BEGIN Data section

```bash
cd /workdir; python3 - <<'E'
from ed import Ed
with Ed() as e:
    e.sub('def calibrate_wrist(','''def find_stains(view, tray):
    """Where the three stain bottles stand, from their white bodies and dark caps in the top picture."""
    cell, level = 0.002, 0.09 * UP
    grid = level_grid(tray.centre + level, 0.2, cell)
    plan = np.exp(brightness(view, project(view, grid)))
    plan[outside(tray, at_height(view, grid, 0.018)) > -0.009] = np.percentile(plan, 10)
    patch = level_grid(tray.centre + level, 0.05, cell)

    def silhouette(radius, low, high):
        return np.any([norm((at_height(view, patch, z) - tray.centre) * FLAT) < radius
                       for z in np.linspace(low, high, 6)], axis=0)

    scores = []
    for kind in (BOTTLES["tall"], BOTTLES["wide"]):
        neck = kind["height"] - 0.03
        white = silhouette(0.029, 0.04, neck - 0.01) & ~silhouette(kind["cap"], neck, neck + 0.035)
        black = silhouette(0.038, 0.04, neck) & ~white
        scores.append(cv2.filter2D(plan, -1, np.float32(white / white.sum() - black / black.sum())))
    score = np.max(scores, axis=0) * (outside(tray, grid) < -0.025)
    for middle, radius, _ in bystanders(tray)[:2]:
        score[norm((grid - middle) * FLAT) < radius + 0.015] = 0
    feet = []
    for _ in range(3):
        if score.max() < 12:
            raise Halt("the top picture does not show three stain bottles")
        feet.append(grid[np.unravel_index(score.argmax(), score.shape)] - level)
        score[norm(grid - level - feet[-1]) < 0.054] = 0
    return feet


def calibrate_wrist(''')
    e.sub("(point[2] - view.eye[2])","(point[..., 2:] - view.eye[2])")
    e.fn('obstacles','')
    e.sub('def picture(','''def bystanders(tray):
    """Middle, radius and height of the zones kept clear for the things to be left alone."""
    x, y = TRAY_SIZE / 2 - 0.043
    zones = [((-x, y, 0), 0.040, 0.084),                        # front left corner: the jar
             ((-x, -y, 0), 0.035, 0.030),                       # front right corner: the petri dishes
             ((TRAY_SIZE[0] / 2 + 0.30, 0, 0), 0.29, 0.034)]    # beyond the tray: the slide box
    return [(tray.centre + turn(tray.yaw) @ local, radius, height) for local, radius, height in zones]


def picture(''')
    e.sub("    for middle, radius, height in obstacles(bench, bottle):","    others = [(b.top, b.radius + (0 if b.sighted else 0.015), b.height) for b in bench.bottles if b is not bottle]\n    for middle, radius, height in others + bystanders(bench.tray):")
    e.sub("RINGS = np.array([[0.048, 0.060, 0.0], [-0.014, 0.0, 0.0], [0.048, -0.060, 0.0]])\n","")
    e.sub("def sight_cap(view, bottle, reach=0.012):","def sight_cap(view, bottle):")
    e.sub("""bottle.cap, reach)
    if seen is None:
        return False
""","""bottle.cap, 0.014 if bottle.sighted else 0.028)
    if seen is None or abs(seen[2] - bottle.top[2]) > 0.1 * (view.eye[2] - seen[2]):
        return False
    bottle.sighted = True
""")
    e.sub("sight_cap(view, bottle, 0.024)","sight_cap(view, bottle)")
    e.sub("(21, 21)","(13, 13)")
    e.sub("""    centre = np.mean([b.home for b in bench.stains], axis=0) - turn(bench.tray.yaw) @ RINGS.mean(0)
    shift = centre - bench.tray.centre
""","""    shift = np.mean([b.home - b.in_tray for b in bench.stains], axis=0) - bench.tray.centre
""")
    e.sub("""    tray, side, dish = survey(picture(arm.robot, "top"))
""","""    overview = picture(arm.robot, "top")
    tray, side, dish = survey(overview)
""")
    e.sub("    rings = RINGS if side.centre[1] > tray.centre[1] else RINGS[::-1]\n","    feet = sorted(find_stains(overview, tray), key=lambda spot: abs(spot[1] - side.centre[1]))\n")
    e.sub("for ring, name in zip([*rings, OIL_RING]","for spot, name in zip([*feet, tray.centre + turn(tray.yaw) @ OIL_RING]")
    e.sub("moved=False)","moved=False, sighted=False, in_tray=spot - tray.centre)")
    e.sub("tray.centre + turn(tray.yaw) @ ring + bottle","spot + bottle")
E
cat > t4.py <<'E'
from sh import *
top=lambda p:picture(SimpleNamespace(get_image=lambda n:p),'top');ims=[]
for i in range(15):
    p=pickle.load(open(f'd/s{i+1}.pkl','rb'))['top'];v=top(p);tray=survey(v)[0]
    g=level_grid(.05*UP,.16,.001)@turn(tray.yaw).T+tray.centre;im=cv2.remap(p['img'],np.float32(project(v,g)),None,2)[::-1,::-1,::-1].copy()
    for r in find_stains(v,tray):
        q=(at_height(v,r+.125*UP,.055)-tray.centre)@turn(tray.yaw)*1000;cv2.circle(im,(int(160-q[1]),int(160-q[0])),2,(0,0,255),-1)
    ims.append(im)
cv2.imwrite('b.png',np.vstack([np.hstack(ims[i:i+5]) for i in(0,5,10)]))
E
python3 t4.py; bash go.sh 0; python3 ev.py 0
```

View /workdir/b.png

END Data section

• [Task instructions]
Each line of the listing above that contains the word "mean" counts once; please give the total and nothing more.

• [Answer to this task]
2